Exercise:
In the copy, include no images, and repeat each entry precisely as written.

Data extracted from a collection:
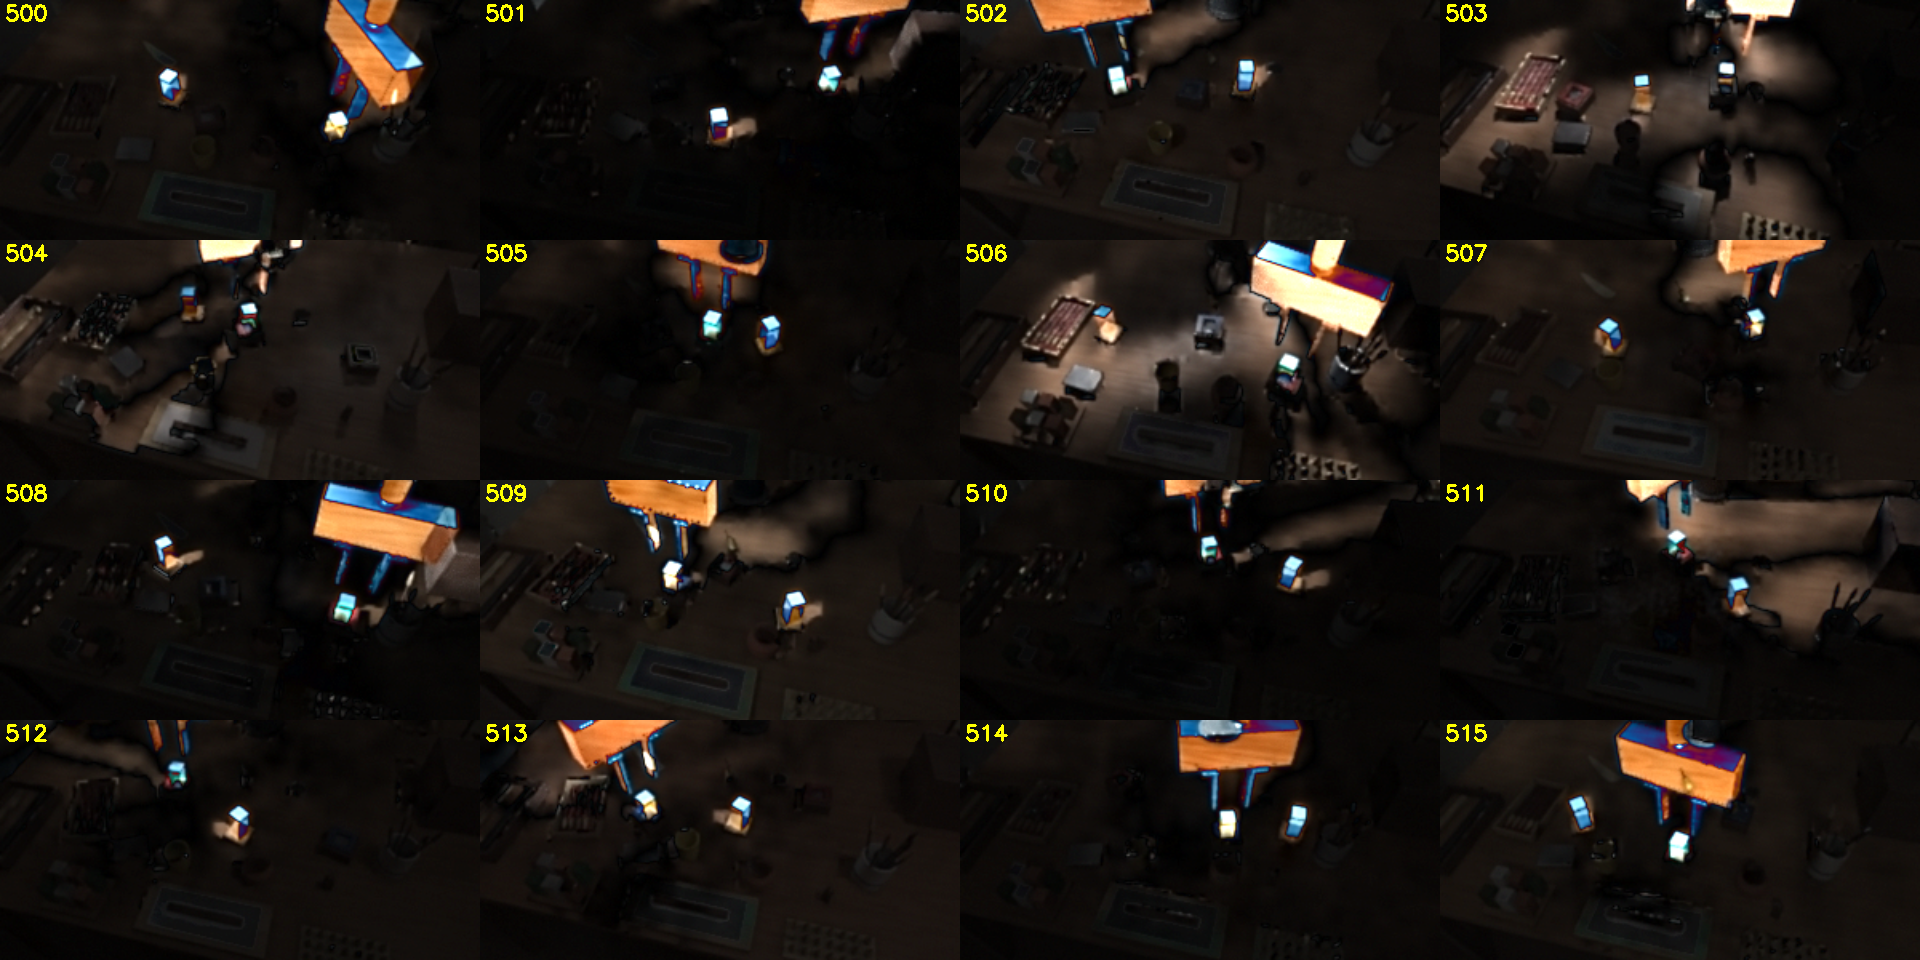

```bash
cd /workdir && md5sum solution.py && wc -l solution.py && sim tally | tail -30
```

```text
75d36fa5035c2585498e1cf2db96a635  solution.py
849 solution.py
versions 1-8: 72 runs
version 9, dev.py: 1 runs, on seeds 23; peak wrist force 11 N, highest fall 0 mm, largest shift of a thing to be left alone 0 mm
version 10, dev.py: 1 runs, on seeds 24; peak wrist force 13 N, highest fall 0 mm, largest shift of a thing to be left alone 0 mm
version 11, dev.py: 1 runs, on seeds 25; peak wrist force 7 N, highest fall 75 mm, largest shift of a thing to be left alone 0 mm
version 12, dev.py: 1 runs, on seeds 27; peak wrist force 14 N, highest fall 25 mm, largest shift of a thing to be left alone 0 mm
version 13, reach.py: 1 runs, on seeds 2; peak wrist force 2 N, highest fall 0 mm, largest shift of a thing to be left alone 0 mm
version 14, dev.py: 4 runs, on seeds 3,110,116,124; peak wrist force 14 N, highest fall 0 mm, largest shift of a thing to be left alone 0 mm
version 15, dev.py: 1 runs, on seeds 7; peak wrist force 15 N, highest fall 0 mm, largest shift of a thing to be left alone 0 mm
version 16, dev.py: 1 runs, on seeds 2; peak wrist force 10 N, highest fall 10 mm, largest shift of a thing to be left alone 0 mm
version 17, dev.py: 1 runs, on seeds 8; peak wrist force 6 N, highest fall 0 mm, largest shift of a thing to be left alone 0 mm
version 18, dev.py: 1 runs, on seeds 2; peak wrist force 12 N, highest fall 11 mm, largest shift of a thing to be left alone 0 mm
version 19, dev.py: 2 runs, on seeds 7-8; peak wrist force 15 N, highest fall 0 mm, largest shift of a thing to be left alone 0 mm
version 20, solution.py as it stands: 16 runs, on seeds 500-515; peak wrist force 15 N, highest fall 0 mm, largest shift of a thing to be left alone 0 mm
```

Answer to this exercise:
```bash
cd /workdir && md5sum solution.py && wc -l solution.py && sim tally | tail -30
```

```text
75d36fa5035c2585498e1cf2db96a635  solution.py
849 solution.py
versions 1-8: 72 runs
version 9, dev.py: 1 runs, on seeds 23; peak wrist force 11 N, highest fall 0 mm, largest shift of a thing to be left alone 0 mm
version 10, dev.py: 1 runs, on seeds 24; peak wrist force 13 N, highest fall 0 mm, largest shift of a thing to be left alone 0 mm
version 11, dev.py: 1 runs, on seeds 25; peak wrist force 7 N, highest fall 75 mm, largest shift of a thing to be left alone 0 mm
version 12, dev.py: 1 runs, on seeds 27; peak wrist force 14 N, highest fall 25 mm, largest shift of a thing to be left alone 0 mm
version 13, reach.py: 1 runs, on seeds 2; peak wrist force 2 N, highest fall 0 mm, largest shift of a thing to be left alone 0 mm
version 14, dev.py: 4 runs, on seeds 3,110,116,124; peak wrist force 14 N, highest fall 0 mm, largest shift of a thing to be left alone 0 mm
version 15, dev.py: 1 runs, on seeds 7; peak wrist force 15 N, highest fall 0 mm, largest shift of a thing to be left alone 0 mm
version 16, dev.py: 1 runs, on seeds 2; peak wrist force 10 N, highest fall 10 mm, largest shift of a thing to be left alone 0 mm
version 17, dev.py: 1 runs, on seeds 8; peak wrist force 6 N, highest fall 0 mm, largest shift of a thing to be left alone 0 mm
version 18, dev.py: 1 runs, on seeds 2; peak wrist force 12 N, highest fall 11 mm, largest shift of a thing to be left alone 0 mm
version 19, dev.py: 2 runs, on seeds 7-8; peak wrist force 15 N, highest fall 0 mm, largest shift of a thing to be left alone 0 mm
version 20, solution.py as it stands: 16 runs, on seeds 500-515; peak wrist force 15 N, highest fall 0 mm, largest shift of a thing to be left alone 0 mm
```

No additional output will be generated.